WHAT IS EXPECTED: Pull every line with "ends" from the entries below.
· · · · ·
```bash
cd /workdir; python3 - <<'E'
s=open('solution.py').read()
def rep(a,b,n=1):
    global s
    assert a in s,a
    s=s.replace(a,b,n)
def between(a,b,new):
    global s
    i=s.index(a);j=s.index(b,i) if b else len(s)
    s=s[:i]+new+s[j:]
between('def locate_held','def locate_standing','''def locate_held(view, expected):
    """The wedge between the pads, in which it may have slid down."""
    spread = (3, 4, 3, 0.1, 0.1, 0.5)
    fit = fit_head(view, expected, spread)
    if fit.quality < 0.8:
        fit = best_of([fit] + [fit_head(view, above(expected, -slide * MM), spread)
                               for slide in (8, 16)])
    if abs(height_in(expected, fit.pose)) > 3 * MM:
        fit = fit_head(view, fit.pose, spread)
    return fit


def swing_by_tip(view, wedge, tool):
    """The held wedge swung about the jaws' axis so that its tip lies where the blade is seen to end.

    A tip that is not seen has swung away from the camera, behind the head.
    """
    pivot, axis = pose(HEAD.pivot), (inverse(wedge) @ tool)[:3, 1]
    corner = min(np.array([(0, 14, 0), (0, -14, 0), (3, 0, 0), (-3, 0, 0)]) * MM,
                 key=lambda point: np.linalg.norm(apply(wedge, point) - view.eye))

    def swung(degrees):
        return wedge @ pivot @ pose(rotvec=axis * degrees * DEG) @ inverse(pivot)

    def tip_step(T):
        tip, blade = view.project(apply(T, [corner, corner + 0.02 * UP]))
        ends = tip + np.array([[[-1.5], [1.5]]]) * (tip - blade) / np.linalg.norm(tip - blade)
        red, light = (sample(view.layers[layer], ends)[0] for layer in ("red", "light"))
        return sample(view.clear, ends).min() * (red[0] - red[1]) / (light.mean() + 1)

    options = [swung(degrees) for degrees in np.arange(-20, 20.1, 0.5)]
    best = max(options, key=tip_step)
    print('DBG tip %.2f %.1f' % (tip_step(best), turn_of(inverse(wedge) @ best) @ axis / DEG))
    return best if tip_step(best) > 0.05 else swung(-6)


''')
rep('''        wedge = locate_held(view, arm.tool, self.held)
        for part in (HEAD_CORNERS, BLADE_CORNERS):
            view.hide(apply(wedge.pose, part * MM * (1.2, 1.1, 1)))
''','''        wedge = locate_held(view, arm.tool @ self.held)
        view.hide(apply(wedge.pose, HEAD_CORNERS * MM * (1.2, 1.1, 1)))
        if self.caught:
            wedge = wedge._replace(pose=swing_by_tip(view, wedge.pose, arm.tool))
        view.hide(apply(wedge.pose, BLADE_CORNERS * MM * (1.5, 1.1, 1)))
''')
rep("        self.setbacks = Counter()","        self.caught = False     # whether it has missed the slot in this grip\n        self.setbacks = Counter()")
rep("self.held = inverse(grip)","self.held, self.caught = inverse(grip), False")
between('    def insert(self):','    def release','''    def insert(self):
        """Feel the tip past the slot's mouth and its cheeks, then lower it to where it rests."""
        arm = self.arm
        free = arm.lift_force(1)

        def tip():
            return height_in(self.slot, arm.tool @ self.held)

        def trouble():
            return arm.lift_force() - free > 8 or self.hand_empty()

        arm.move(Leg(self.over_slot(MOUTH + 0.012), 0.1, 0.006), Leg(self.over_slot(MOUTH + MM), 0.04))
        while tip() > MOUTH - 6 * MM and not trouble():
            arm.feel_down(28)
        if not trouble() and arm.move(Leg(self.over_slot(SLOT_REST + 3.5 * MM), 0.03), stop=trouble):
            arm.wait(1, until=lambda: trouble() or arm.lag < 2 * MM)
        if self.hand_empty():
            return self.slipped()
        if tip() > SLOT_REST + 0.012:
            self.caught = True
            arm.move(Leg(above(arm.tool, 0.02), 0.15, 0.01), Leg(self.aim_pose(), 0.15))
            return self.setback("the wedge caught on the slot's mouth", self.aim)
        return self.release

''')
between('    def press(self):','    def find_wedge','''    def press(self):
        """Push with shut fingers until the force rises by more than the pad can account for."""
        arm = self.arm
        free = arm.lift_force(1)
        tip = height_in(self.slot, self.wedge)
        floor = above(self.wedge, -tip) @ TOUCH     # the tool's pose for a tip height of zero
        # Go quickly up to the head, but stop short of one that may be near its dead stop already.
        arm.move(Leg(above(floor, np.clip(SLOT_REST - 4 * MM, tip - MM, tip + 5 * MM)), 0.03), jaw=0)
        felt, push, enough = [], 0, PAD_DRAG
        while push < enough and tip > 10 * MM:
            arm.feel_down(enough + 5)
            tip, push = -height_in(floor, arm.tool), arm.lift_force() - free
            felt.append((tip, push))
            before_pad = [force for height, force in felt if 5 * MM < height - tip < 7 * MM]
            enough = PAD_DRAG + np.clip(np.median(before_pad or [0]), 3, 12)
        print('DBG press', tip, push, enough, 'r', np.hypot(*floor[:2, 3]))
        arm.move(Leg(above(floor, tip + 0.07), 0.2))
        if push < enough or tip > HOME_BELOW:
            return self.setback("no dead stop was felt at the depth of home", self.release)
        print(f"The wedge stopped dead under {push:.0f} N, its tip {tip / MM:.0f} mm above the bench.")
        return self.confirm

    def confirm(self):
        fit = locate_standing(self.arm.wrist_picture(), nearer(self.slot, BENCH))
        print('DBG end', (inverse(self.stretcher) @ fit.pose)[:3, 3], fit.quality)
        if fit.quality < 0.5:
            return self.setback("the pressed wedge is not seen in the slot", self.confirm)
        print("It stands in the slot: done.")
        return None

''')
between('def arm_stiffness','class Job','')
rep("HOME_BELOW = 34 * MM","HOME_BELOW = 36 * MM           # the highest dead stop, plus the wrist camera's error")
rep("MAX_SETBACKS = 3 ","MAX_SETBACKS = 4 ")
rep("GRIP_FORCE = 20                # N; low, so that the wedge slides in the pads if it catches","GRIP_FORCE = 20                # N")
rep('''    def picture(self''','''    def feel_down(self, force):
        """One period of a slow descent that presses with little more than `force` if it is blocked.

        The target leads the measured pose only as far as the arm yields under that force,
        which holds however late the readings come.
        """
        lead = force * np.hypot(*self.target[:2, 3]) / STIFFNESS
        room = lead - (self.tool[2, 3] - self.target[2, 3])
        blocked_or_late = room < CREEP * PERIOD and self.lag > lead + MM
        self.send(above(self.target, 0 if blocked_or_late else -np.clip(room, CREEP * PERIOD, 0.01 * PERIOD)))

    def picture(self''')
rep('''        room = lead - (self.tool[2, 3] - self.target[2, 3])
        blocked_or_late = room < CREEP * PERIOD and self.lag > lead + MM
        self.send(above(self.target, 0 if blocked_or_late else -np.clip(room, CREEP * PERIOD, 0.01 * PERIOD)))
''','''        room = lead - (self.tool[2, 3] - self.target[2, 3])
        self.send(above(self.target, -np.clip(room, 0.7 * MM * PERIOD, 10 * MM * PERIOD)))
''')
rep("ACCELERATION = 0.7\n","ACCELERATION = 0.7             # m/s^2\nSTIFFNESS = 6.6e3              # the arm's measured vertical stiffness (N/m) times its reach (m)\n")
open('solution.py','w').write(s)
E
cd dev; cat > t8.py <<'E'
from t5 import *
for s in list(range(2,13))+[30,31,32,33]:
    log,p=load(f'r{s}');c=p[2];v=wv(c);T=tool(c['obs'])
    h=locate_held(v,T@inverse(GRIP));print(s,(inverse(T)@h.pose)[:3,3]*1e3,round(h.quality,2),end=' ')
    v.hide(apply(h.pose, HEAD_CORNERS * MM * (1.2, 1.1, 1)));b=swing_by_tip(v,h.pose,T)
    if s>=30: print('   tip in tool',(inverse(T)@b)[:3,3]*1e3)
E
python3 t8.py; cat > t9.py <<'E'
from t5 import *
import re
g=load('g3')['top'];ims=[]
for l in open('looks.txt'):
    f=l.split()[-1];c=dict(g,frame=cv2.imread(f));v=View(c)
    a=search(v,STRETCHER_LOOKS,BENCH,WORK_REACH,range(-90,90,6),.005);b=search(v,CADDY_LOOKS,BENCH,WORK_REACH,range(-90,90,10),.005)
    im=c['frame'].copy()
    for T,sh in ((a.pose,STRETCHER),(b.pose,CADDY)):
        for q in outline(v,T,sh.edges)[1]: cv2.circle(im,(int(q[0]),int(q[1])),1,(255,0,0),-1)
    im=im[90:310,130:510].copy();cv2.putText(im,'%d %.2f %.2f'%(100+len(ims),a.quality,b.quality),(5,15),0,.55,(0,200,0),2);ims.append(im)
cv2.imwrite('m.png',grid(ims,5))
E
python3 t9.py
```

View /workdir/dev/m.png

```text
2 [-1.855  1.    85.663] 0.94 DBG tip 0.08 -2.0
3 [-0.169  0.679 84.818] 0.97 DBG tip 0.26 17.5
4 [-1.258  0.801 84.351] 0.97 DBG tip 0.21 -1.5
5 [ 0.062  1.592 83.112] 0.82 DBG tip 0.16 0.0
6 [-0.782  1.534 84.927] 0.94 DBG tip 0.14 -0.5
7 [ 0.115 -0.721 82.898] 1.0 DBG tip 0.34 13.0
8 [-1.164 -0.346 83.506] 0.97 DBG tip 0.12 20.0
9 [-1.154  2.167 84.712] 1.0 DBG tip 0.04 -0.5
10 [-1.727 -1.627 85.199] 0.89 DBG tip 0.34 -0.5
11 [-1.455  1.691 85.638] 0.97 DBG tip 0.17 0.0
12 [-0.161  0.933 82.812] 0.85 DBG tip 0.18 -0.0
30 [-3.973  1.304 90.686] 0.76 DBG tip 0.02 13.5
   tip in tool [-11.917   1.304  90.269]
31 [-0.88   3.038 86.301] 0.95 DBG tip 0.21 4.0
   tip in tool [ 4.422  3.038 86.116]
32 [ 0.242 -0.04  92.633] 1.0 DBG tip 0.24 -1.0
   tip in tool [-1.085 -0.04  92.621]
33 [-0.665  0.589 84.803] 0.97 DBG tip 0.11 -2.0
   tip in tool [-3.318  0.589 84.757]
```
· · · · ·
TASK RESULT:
        ends = tip + np.array([[[-1.5], [1.5]]]) * (tip - blade) / np.linalg.norm(tip - blade)
        red, light = (sample(view.layers[layer], ends)[0] for layer in ("red", "light"))
        return sample(view.clear, ends).min() * (red[0] - red[1]) / (light.mean() + 1)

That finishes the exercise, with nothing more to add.